It seems that the carbs will need a thorough check for perfecting the tune... the "balancing" holes drilled in the butterfly could be filled with a dab of lead/tin soldering, but the key issue is to get the butterflies (all of them) to seal well and identically (or almost) at the same time : then from idle the air flows by the slit next to the progression holes, and sucks the fuel from these progression holes. If there are leaks (butterly not sealing ... or extra hole) then the air speed at the progression hole is lower and less fuel is sucked.
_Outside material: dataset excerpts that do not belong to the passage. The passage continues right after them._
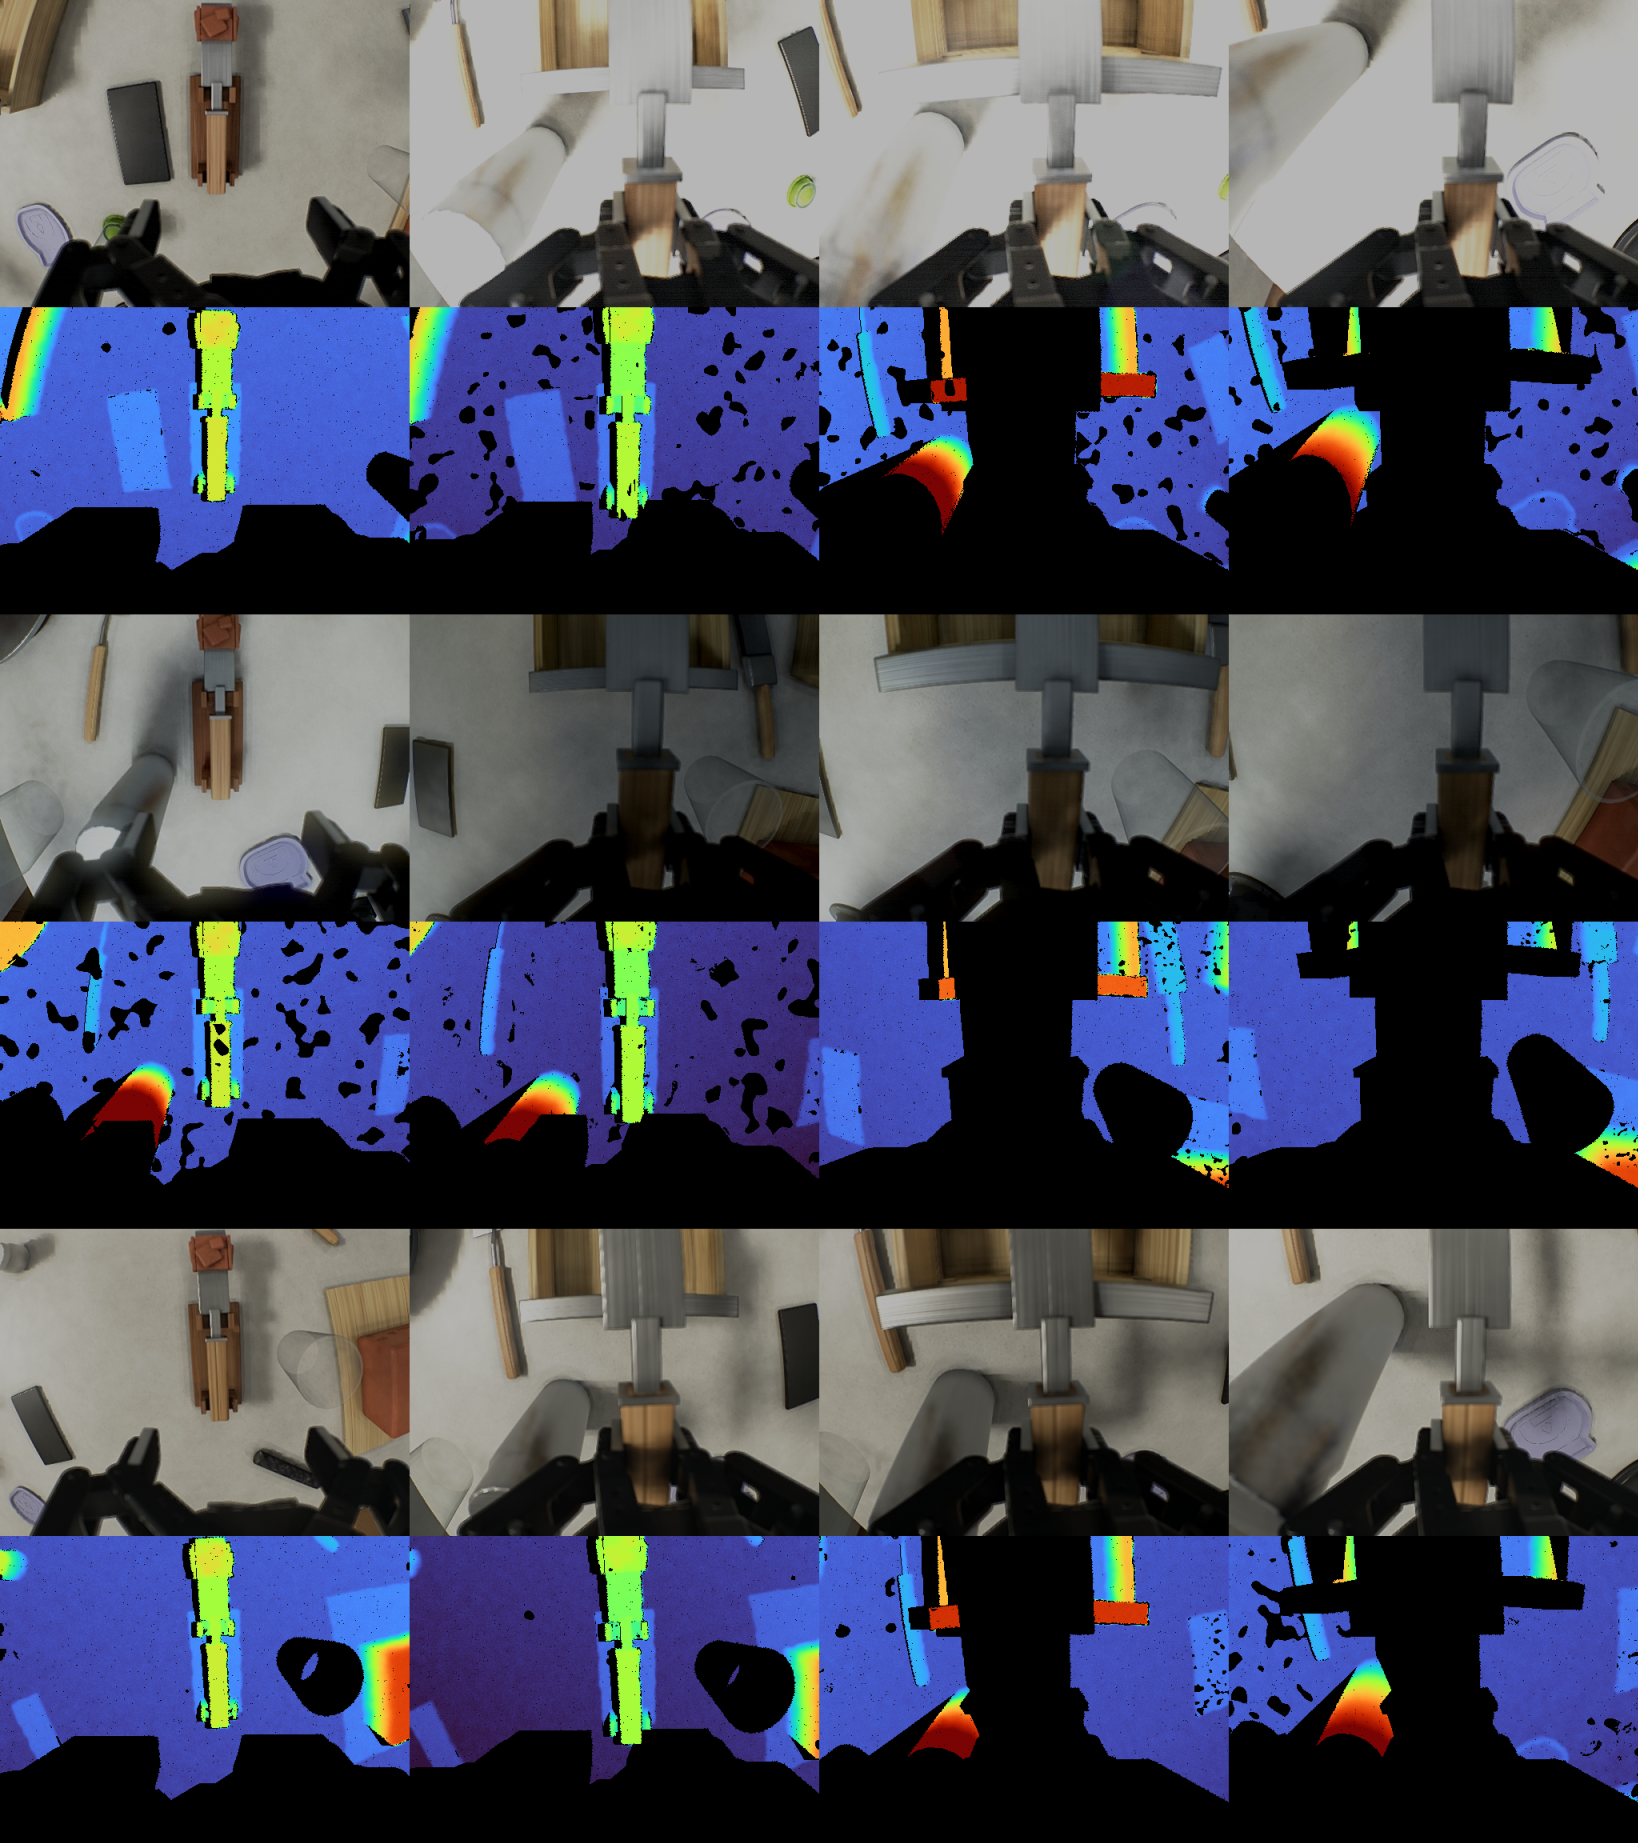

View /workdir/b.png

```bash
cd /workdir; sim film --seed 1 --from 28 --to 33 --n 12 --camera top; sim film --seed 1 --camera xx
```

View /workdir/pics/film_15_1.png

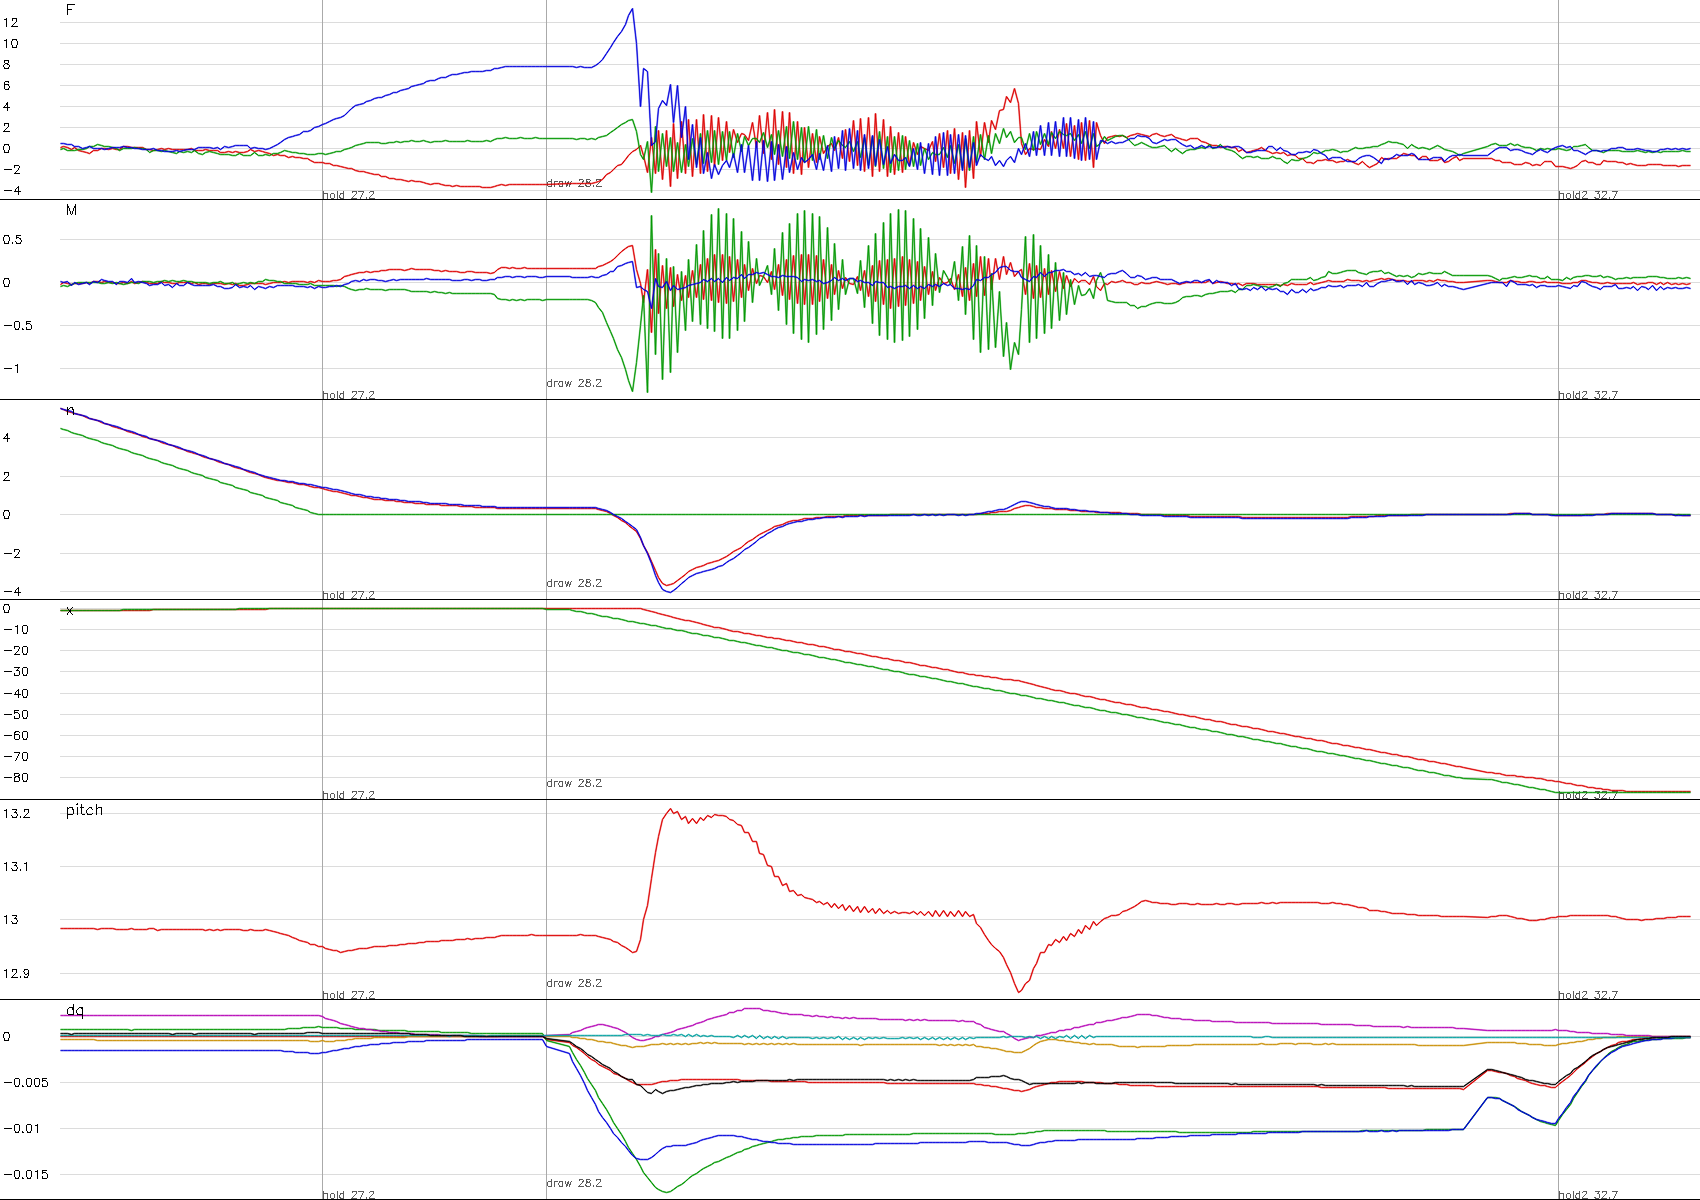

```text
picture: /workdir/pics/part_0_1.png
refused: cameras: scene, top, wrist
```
To be sure, I would first try the best centering and sealing I can get from these butterflies (assessing the gaps when closed againt the light, measured with feeler gauges ... this takes a while and must be attempted with carbs off to be accurate), but I'm worried that these holes indicate some other problems addressed by this "quick fix" (bent shaft? swapped shaft that was not installed properly? then checking the bearings and leaks there also).

If by fettling a satisfactory visual seal can be obtained on all four butterflies (e.g. from your 2 photos, one look very good - possibly even too closed for idel which is to be set by the stop - while the other is slightly ajar, can it be improved or is it on the stop? the most important is homogeneity within a carb, then the ability to get the 2 carbs synchronized from the start ), I would plug the extra holes and check what idle flow can be obtained with these carbs (the engine needs to run sufficienly smooth, to be confirmed with a good tachometer would help) using a snail-type synchrometer. A few l/min discrepancy is not the end of the world, esp. if you can tune the take off so that all barrels flow equally when starting to accelerate (and uncover the next progression hole : the butterflies should be synched on the progression holes as well).
nb: after swapping out or repositionning the butterflies, make sure you tighten the screws back adequately, but not bending the shaft (getting some support from the other side?) - you may consider loctite upon reassembly (can be heated to take out later if need be).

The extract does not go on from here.